I gave her everything, he'd say. I gave it my all.

And the guy. I covered his ass with the press.

He'd be balls deep in pity fucks. He'd go for girls with generous breasts, thighs that bulged at the top. Throaty laughs and the overall sense of peaches in heavy syrup. He shifted, aware of the movement of his blood. That supple, building fullness. The thought of freedom. Of Alison getting it good from his boss.

In the front row, a man whispered, “I thought I was done with history class once I was out of high school.”

His buddy said, “No teacher back at PS Thirty-Eight looked like that.” He wore a fraying Dodgers cap.

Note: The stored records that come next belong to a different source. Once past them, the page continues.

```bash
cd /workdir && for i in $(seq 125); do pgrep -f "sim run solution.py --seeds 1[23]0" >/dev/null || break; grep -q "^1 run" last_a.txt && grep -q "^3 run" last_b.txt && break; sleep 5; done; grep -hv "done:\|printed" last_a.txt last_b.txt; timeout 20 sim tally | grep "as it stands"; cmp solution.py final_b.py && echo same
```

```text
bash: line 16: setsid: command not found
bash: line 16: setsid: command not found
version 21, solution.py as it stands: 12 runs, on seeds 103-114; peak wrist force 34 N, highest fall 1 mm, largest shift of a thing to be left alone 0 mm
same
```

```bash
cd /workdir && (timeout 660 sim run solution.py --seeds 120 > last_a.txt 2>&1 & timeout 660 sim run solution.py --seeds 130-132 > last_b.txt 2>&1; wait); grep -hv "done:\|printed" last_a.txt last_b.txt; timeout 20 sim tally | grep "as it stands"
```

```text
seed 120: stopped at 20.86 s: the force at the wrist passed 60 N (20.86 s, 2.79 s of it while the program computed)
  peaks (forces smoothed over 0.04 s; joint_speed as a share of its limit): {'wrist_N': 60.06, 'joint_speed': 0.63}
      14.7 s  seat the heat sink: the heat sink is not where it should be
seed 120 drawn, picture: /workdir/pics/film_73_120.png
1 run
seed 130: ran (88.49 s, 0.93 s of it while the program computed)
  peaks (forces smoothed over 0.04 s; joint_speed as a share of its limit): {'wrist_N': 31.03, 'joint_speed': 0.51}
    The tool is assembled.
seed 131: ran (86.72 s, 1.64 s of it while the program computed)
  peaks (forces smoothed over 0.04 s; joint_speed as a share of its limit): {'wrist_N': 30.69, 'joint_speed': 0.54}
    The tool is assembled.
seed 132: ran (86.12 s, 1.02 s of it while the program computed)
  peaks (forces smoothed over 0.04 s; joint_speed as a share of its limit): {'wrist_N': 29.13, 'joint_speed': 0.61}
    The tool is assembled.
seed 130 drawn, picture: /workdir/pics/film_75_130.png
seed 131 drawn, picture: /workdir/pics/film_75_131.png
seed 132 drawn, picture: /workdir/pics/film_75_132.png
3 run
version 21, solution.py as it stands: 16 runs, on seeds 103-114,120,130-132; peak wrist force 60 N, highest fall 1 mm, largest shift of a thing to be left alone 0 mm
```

Seth pushed himself off the wall. “Take off your hat,” he said. “That's my wife.”

SOME MANNERLY INSTINCT

I
T WAS NOT AN UNREASONABLE
request. When Ben was a boy, you removed your hat indoors, end of story. Beside him, the man in the Dodgers cap shrugged, surly. People got that way when called on their bad behavior; just look at him this morning with Sadie. By way of apology, Ben had come to the Hacienda early with a chivalrous eye toward saving a seat. He'd reserved one for the girl for good measure, but the Birnams were uncharacteristically late. He'd thought about calling Sadie for an ETA, but he'd gone and left his phone someplace and then Dodgers plunked down without asking, making the whole idea moot. The historian continued, intrepid. “With the second wave of the Spanish Influenza threatening her beloved school, Adah—”

“I said, take off your hat.” The young man's voice was louder now, carrying. Most folks hadn't caught it the first time, but now they were starting to look.